Automatic multiple sclerosis lesion segmentation with P-Locus

Participant : Florence Forbes.

Joint work with: Michel Dojat from Grenoble Institute of Neuroscience and Senan Doyle from Pixyl.

P-LOCUS provides automatic quantitative neuroimaging biomarker extraction tools to aid diagnosis, prognosis and follow-up in multiple sclerosis studies. The software performs accurate and precise segmentation of multiple sclerosis lesions in a multi-stage process. In the first step, a weighted Gaussian tissue model is used to perform a robust segmentation. The algorithm avails of complementary information from multiple MR sequences, and includes additional estimated weight variables to account for the relative importance of each voxel.
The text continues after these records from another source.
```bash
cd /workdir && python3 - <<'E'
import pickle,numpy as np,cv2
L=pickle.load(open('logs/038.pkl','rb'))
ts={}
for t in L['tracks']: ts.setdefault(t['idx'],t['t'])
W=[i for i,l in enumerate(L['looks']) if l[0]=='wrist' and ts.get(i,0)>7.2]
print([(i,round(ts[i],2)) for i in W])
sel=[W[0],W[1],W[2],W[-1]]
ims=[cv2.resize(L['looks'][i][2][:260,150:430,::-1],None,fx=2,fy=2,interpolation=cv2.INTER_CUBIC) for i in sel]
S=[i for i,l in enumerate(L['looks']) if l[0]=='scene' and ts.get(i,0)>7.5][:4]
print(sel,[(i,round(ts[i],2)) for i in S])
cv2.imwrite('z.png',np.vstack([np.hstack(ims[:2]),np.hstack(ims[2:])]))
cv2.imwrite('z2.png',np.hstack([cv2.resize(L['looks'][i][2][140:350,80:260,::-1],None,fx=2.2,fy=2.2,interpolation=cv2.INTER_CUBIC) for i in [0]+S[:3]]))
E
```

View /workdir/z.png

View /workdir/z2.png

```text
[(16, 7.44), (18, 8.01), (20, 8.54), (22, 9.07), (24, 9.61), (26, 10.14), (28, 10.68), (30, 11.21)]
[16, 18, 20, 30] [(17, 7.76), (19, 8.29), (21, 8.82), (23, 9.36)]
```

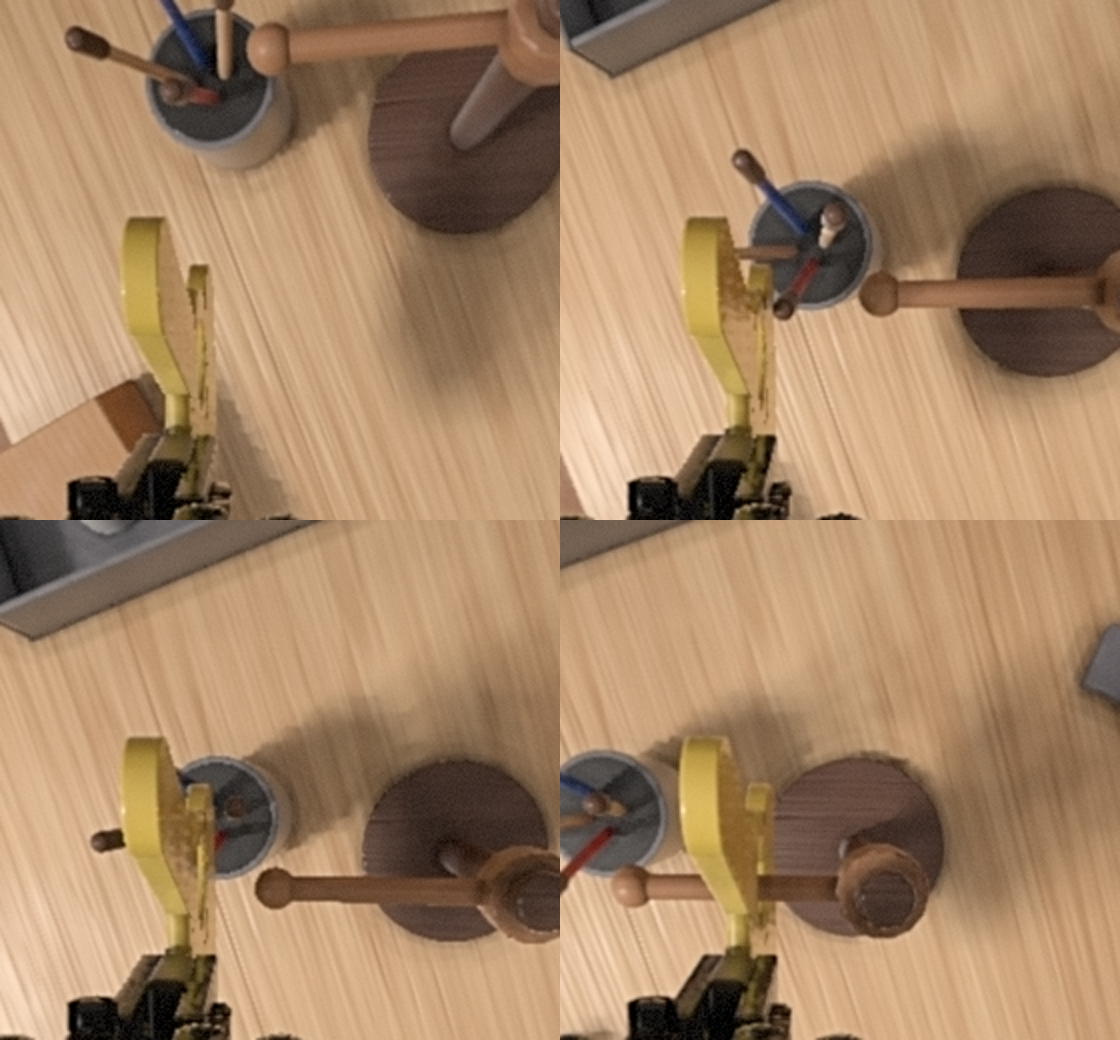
These estimated weights are used to define candidate lesion voxels that are not well described by a normal tissue model. In the second step, the candidate lesion regions are used to populate the weighted Gaussian model and guide convergence to an optimal solution. The segmentation is unsupervised, removing the need for a training dataset, and providing independence from specific scanner type and MRI scanner protocol. The procedure was applied to participate to the MSSEG Challenge at Miccai 2016 in Athen: Multiple Sclerosis Lesions Segmentation Challenge Using a Data Management and Processing Infrastructure [55].